Complete chloroplast genome sequence of an alpine rhubarb Rheum likiangense.

Rheum likiangense Samuelsson (Polygonaceae) is an endangered alpine rhubarb in the Qinghai-Tibet Plateau. In this study we report the complete chloroplast genome sequence (plastome) of Rh. likiangense. The assembled plastome is 162,291 bp in length with 31,741 bp inverted repeat (IR) regions and 128 annotated genes, including 34 tRNA genes, 8 rRNA genes, and 86 protein-coding genes. Phylogenetic analyses based on the full plastome sequences suggest the close relationship of Rh. likiangense with Rh. acuminatum and Rh. nobile. The plastome reported here is highly useful for designing plastome SSR markers to conduct a further conservation genetic study of this endangered rhubarb.

Rheum likiangense Samuelsson (Polygonaceae) is distributed in the Qinghai-Tibet Plateau with altitudes from 3500 m to 4400 m and a well adaptation to the alpine habitat (Xie 2000). It is used as an important Tibetan medicine and the wild resources decreases rapidly in the recent past. It is now listed as a locally endangered species. An effective conservation strategy is needed to protect this rhubarb species. In this study, we sequenced and reported the complete chloroplast genome (plastome) of Rh. likiangense (GenBank: MT806193). Such a maternally inherited plastome sequence is critical for designing SSR markers to conduct population genetics study of this species. We further performed phylogenetic analyses of this species and other rhubarb species with plastomes available.

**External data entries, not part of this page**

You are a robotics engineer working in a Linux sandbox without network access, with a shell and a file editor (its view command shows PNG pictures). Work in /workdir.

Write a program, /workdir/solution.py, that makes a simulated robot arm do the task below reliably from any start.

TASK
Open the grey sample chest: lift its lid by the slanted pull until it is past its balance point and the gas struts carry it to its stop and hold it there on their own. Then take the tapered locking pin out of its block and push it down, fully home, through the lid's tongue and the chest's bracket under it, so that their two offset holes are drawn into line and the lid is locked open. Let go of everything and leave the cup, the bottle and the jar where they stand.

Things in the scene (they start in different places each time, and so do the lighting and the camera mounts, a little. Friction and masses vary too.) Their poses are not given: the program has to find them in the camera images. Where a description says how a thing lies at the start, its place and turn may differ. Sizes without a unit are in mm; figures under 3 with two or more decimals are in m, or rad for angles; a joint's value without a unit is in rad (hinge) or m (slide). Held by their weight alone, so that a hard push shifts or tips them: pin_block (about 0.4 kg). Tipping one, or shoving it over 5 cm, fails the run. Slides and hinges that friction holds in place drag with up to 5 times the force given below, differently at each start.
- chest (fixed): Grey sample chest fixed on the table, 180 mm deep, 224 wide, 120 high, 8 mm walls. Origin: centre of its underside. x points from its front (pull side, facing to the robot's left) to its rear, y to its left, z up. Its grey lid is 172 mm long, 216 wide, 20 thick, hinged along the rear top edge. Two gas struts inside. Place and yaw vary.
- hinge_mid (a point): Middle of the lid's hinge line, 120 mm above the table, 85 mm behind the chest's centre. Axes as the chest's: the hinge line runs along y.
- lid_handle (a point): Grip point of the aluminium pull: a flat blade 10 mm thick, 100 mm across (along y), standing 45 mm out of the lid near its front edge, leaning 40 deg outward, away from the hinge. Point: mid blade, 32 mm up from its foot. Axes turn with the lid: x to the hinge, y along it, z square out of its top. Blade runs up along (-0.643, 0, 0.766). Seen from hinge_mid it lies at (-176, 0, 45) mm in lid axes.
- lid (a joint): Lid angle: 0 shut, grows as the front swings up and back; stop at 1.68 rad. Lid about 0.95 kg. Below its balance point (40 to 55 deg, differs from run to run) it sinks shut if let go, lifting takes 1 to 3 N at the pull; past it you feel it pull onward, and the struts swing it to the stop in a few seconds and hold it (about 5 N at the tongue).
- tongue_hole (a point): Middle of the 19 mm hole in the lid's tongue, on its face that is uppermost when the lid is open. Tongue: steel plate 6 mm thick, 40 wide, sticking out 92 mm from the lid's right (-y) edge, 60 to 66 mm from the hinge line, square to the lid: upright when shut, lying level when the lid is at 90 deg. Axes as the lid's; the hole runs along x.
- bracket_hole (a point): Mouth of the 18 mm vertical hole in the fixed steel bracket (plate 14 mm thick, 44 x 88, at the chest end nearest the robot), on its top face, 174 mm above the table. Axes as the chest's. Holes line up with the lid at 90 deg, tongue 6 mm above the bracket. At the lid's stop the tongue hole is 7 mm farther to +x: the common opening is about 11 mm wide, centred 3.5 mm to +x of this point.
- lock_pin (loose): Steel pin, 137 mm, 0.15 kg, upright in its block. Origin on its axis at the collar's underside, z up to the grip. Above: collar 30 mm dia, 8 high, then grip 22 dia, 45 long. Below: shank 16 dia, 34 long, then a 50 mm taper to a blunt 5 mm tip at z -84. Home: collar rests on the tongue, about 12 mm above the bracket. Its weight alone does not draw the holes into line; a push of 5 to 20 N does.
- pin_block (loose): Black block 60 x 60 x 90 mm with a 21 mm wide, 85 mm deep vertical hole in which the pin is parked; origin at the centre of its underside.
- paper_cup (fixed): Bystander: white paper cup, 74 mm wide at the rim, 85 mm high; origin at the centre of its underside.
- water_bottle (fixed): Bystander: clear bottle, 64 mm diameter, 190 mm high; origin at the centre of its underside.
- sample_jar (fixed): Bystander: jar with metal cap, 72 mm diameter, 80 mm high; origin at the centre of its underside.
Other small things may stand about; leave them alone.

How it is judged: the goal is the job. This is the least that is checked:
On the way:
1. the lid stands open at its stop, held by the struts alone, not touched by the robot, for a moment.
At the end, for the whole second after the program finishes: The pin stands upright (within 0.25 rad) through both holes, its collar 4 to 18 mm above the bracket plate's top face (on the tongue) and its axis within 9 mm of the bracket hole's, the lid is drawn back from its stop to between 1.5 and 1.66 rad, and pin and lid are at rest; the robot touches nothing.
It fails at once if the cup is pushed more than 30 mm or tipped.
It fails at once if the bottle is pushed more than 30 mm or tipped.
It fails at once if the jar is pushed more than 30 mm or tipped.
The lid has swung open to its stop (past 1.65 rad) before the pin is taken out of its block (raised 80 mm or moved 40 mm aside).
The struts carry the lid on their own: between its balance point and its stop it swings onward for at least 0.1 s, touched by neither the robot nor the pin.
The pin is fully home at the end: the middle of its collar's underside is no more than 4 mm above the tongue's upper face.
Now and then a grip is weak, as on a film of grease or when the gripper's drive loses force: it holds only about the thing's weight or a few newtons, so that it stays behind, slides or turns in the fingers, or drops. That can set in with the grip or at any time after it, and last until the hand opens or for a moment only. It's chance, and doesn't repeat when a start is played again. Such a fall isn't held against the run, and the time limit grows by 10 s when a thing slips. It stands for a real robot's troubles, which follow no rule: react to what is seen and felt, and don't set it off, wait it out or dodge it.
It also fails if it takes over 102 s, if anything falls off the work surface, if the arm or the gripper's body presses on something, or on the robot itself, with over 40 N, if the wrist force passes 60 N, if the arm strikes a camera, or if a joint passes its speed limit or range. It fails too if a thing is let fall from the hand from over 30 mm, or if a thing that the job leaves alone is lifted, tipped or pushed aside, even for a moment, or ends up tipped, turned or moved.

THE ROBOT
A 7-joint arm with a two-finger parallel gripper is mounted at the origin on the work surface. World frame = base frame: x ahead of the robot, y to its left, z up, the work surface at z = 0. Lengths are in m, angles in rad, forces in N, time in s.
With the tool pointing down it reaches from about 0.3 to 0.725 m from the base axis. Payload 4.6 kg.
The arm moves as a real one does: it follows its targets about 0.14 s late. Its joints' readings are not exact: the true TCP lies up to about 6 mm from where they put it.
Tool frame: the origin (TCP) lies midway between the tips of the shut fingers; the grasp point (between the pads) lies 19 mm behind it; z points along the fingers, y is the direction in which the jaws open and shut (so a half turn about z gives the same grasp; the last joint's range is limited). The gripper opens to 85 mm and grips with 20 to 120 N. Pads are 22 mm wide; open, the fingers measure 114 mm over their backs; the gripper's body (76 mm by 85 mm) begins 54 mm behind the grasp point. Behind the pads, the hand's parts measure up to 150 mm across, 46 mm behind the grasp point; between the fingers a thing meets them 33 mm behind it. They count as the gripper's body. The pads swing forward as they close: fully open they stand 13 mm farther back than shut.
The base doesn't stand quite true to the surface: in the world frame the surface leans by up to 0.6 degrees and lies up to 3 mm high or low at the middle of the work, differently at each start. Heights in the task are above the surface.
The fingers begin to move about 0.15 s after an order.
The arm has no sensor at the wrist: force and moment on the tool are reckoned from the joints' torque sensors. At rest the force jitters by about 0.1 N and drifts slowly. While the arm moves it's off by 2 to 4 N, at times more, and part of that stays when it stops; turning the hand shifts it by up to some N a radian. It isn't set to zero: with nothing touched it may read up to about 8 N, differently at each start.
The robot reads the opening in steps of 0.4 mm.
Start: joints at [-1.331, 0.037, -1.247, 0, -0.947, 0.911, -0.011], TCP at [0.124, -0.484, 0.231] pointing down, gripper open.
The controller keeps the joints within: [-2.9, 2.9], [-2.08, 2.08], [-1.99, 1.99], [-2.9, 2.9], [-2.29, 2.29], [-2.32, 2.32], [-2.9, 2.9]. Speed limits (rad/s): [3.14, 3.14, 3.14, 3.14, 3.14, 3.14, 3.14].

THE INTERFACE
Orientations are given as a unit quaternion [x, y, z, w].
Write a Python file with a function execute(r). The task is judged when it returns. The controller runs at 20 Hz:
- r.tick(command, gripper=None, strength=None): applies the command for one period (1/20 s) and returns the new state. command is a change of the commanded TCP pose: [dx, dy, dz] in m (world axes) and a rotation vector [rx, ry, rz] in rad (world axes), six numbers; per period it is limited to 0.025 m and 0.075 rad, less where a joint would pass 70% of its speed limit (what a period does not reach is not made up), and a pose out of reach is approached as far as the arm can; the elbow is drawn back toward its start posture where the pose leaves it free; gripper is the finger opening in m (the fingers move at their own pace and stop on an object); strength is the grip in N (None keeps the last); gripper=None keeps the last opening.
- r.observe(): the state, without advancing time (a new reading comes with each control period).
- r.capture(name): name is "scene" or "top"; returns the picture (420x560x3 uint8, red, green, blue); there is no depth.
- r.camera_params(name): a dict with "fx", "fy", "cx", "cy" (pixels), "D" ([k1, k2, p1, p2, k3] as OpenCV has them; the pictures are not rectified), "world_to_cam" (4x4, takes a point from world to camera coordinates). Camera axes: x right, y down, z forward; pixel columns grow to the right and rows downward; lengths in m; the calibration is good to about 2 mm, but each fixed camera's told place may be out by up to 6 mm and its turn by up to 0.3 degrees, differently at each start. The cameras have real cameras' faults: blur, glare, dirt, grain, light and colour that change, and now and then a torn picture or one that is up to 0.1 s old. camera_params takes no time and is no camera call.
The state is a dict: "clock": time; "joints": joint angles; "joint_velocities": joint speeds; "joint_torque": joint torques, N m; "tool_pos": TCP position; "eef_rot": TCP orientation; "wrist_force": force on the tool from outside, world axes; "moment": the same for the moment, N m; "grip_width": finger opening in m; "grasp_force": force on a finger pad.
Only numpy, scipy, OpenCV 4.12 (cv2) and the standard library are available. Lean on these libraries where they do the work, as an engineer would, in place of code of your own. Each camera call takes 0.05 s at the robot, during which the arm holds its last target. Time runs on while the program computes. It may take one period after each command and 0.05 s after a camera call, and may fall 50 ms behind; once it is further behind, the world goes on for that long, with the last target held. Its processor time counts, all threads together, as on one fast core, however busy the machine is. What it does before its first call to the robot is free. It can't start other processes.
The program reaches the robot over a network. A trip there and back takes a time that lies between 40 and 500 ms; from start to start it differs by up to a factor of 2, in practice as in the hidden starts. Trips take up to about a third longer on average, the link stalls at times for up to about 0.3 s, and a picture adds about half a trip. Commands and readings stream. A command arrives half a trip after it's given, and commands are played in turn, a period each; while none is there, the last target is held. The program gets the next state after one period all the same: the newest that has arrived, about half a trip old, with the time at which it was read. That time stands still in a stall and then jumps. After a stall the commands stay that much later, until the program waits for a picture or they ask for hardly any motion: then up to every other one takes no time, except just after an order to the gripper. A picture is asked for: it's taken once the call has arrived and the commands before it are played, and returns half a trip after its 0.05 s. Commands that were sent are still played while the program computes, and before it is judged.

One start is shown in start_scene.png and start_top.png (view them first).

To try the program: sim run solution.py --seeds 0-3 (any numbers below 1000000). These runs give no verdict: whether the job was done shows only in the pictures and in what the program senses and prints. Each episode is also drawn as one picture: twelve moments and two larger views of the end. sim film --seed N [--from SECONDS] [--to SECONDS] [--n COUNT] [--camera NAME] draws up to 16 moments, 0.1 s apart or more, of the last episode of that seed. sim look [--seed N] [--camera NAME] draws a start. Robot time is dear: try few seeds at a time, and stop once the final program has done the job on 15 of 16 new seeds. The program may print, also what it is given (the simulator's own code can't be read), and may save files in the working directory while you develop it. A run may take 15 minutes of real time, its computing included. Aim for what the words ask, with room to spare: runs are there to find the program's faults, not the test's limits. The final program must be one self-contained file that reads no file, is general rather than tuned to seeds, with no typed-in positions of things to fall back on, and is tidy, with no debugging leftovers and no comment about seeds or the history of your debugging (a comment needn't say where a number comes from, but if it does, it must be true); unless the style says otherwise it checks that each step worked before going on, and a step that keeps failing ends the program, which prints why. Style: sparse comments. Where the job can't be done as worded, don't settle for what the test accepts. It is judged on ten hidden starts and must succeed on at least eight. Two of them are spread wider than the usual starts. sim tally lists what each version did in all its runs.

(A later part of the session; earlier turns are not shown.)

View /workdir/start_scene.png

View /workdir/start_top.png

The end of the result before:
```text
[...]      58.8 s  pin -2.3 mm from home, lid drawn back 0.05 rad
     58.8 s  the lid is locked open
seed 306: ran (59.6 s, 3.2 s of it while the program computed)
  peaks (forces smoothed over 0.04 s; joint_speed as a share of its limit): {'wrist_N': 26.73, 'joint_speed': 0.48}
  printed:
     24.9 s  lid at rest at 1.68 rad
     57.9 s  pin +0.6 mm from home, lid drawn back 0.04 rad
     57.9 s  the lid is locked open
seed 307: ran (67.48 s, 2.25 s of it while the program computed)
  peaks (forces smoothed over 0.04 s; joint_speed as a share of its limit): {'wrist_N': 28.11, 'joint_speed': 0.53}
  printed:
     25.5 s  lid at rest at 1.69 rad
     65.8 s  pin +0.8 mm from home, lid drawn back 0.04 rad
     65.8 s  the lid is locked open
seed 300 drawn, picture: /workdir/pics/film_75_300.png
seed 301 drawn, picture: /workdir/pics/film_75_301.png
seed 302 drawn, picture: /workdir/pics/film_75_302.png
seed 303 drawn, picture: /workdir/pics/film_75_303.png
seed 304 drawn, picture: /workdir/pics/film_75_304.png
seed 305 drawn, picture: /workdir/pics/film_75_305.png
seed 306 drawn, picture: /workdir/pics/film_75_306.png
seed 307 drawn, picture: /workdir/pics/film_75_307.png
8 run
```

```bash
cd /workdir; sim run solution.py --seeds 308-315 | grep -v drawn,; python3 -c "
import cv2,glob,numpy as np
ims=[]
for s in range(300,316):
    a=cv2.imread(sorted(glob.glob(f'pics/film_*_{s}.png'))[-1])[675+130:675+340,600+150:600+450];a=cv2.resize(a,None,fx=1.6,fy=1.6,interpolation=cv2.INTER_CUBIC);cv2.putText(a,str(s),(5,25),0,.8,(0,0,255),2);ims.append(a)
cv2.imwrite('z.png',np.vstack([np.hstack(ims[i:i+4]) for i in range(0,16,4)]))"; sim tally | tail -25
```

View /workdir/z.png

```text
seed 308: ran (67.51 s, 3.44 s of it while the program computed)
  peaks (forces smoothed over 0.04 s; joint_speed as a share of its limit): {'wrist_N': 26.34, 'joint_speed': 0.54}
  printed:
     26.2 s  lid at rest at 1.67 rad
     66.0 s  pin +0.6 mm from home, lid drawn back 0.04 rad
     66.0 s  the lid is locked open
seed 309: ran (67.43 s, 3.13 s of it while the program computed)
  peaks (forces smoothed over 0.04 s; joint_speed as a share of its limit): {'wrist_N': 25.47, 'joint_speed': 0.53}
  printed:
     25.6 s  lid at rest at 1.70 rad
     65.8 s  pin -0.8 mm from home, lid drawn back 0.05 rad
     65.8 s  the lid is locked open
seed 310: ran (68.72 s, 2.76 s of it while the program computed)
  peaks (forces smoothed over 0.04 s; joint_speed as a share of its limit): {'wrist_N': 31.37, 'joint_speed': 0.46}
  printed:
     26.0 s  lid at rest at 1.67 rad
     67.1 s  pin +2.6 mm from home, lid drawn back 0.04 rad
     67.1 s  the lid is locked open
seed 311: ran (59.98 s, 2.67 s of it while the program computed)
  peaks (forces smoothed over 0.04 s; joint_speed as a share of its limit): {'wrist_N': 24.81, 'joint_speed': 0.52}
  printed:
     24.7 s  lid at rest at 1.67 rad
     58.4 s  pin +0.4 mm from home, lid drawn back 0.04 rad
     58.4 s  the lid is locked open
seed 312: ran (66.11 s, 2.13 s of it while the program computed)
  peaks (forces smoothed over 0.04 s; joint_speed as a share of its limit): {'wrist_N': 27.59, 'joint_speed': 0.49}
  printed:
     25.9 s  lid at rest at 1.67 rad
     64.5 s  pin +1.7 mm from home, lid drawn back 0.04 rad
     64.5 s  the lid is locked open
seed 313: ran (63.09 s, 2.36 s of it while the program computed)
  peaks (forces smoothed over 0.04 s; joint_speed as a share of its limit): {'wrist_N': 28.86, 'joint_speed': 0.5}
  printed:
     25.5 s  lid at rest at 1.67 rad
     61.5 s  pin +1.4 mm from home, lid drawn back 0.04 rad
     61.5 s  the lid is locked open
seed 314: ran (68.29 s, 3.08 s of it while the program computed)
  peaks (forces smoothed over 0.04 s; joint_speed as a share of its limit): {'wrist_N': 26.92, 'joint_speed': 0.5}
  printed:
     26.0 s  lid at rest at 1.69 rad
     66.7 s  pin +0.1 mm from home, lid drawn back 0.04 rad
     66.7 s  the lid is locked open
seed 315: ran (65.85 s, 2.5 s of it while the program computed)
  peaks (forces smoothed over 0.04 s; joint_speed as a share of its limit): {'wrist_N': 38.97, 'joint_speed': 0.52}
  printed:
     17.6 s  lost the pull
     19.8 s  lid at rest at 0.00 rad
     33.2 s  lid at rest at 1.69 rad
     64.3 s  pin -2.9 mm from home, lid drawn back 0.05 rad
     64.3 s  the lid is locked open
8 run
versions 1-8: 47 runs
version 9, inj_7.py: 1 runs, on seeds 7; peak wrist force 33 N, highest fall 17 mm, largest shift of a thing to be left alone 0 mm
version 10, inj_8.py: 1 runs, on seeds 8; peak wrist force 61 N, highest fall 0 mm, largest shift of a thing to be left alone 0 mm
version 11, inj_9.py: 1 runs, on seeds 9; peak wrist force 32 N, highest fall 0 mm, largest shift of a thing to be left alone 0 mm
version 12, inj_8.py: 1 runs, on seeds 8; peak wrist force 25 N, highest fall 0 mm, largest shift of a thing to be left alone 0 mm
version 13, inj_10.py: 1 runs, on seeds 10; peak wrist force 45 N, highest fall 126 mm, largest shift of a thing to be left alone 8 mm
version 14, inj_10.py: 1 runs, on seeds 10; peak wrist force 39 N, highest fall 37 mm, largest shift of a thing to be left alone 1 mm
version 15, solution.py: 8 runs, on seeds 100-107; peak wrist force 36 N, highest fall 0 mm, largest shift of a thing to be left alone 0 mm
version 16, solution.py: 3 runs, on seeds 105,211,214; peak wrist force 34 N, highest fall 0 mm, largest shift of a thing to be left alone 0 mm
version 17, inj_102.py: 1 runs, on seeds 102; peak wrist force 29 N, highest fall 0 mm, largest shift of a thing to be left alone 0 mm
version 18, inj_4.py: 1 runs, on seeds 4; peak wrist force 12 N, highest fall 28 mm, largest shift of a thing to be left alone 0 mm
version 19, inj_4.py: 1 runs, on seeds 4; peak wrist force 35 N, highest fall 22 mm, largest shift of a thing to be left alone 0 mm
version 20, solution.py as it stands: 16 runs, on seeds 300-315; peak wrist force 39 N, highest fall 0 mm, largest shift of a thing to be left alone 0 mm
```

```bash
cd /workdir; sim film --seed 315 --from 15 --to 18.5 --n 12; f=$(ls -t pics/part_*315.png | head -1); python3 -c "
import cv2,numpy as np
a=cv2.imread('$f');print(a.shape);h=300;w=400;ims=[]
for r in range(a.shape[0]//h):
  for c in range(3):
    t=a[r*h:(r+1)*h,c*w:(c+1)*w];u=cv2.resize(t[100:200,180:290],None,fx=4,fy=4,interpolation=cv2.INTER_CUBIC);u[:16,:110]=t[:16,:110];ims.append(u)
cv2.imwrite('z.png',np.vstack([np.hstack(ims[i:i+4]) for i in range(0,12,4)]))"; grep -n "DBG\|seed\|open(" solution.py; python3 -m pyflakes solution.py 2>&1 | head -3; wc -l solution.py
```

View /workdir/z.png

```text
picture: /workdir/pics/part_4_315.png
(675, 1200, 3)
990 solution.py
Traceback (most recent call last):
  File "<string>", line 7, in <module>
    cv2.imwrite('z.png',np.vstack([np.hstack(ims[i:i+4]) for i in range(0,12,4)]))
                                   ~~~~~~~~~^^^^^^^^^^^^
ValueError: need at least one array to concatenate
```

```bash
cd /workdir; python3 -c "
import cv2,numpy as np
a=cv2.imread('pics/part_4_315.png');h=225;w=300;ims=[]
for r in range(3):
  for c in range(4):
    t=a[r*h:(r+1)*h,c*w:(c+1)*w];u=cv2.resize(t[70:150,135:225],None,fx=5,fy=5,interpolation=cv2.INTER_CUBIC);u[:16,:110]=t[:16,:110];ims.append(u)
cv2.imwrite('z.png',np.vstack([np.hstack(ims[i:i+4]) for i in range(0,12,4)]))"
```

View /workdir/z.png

We collected fresh leaves of Rh. likiangense from Chengduo, Qinghai (33°10′56″N, 97°23′21″E, 3953 m) in the field and the voucher specimen (Liu2019-53) was deposited in the herbarium of the life college, Lanzhou University. We extracted the total DNAs by adopting the improved CATB method (Doyle and Doyle 1987). A short-insert library (270 bp) was constructed and whole-genome sequencing was performed with 150 bp paired-end reads by the Illumina Hiseq 2500 Platform (Illumina, San Diego, CA). We trimmed raw reads and obtained 5 Gb clean reads after quality control by using Fast-Plast v1.2.8 (https://github.com/mrmckain/Fast-Plast). We downloaded the plastome of Rh. palmatum (KR816224) as the reference to assemble the plastome of Rh. likiangense by using NOVOplasty v4.1 (Dierckxsens et al. 2016). We further used BWA 48 v.0.7.12 (Li and Durbin 2009) and SAMtools v.1.2 (Li et al. 2009) to compare the reference sequence with our targeted plastome. We manually adjusted the assembled plastome sequence by Geneious v.R.8.1.4 (Kearse et al. 2012). We used ‘plann’ for plastome sequence annotation and correction (Huang and Cronk 2015). We illustrated the structural features of the plastome by OGDRAW (Lohse et al. 2013) (Figure 1).

Figure 1.

A phylogenetic tree based on the plastome sequences of Rh. likiangense and the closely related species using the Maximum Likelihood method. Bootstrap values are shown above the nodes with 1000 replicates.

The complete plastome of Rh. likiangense is 162,291 bp in length as a quadripartite circle, including a large single copy (LSC) region of 86,853 bp and a small fraction of single copy (SSC) of 11,956 bp, which are separated by two inverted repeat (IR) regions, each 31,741 bp. According to the annotation, this plastome contains 128 genes, including 34 tRNA genes, 8 rRNA genes, and 86 protein-coding genes. There are 90 unique genes and 19 genes are duplicated in the IR regions. The base composition of this genome comprise 31.23% A, 18.93% C, 18.31% G, and 31.53% T, with an overall GC content of 37.24%. The LSC, SSC and IR regions were 35.25%, 32.65% and 40.80%, respectively.

We aligned the total plastome sequences of this and other four rhubarb species (Fan et al. 2016; Huo et al. 2019; Chen and Li 2020; Yang et al. 2020) and Oxyria sinensis (Luo et al.2017) using MAFFT v7 (Katoh and Standley 2013). We used O. sinensis as the outgoup to perform phylogenetic analyses of five rhubarb species based on the maximum likelihood (ML) approach with the best GTR + F + I model. We carried out bootstrap analyses (1000 times) (Hoang et al. 2018) to calculate statistical supports for each clade. The produced ML tree (Figure 1) indicates that Rh. likiangense comprises a well-supported clade with Rh. acuminatum and Rh. nobile, but remains relatively distant from Rh. palmatum and Rh. tanguticum. This interspecific relationship is largely consistent with previous phylogenetic analyses (Wang et al. 2005; Sun et al. 2012), but with the highly elevated support values.